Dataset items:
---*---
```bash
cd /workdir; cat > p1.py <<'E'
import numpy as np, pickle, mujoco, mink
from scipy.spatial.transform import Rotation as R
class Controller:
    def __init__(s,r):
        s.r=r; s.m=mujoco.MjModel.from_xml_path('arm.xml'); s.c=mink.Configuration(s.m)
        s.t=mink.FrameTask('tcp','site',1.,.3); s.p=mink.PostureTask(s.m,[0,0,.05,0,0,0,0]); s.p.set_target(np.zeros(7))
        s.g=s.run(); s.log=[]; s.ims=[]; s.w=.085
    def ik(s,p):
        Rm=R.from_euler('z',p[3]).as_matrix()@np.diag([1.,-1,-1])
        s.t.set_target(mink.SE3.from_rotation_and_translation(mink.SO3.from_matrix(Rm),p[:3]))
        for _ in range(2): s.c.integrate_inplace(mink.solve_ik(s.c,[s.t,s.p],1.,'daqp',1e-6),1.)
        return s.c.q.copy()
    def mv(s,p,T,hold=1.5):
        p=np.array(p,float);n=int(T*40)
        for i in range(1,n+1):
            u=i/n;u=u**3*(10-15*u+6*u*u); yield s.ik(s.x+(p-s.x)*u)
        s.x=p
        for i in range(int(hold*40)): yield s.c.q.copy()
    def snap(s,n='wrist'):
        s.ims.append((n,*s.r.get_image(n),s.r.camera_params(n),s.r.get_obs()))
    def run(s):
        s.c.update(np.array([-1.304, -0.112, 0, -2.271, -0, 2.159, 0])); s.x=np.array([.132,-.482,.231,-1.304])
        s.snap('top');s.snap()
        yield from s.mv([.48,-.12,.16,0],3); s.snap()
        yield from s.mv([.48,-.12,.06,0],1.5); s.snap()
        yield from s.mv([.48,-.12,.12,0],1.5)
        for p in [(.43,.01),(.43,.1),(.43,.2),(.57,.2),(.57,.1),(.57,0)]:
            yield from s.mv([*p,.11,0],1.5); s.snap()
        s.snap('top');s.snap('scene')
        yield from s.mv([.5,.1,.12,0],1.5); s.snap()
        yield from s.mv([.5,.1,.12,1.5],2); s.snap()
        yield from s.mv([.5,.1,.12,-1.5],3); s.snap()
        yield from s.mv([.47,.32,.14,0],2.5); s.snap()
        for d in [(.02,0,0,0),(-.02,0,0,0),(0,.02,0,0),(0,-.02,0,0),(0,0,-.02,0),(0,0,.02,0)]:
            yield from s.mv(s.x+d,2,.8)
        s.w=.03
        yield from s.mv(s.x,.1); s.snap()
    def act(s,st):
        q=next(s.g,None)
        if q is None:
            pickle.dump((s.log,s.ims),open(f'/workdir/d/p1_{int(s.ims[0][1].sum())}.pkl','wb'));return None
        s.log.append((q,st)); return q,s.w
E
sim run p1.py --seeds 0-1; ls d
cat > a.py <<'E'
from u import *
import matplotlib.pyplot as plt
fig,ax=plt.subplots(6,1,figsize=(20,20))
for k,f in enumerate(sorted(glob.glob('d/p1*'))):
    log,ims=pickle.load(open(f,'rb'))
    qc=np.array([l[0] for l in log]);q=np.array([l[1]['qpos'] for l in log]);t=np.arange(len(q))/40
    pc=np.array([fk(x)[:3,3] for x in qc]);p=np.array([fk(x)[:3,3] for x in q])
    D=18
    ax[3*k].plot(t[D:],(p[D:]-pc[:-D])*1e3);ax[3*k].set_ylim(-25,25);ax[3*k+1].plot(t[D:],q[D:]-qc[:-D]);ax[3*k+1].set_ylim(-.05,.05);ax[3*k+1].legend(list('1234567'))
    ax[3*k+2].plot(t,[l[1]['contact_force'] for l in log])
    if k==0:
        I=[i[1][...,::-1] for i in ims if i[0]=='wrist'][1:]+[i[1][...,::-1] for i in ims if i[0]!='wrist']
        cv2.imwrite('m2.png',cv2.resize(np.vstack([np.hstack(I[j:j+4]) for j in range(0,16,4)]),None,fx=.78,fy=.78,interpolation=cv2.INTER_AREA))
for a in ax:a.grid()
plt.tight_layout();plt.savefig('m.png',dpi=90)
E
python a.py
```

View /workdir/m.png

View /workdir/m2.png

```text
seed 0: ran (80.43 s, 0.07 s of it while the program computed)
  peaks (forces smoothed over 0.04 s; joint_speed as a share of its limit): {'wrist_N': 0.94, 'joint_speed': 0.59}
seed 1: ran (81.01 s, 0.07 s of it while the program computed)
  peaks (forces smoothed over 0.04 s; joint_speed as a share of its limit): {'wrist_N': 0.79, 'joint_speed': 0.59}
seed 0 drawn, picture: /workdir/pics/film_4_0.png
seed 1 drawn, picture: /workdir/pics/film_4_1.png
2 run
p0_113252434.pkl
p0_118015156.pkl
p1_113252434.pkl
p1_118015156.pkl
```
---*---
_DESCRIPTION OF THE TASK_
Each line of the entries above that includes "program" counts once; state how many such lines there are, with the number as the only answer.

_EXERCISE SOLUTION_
2